People told us and records confirmed that the service responded to people's health needs and that staff talked to people about their care and any changes that may be needed. People said that they were happy with the care they received and that they got on well with the small team of staff.

People told us that they felt safe and that if they were not happy about anything they would speak to the manager.

We found that there were effective recruitment and selection processes in place for the recruitment and management of staff, and the staff working there had had the necessary recruitment checks.

The provider had procedures in place for dealing with complaints, comments and suggestions. There were systems in place to safeguard people from harm and abuse.

19 March 2013

During a routine inspection

People told us or expressed that they liked living at Fiveways and told us staff treated them with dignity and respect. One person told us 'I am very happy here. I like the staff we get on well. Another person told us 'staff are very nice. I like living here.

People met regularly to talk about the service and things like the menu and activities. Independence and individuality was promoted within the home. People living at the service were supported, enabled and encouraged to express their views and to make or participate in making decisions relating to their care and treatment. People told us or expressed that the staff were kind and helpful and that they felt safe. We saw that staff spoke to people with kindness and patience.
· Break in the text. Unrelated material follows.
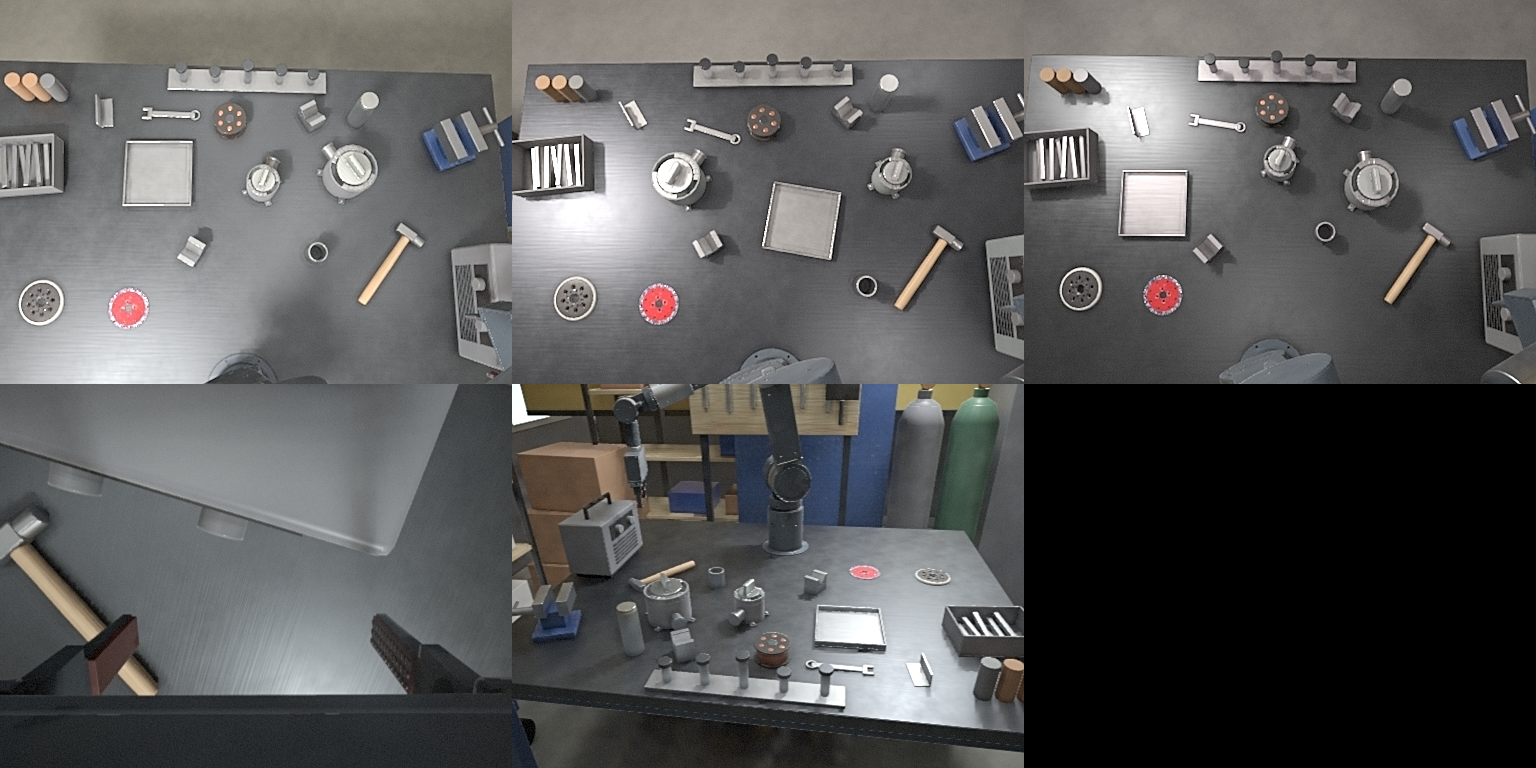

People told us or expressed that the staff were kind and helpful and that they felt safe. We saw that staff spoke to people with kindness and patience.

People's hobbies and interests were supported and people were supported to keep in touch with and visit their family and friends. People who used the service were part of the local and wider community and had support to access and take part in a wide range of leisure and work activities.

The service worked closely with health and social care professionals to ensure that people had the support they needed to remain well and healthy.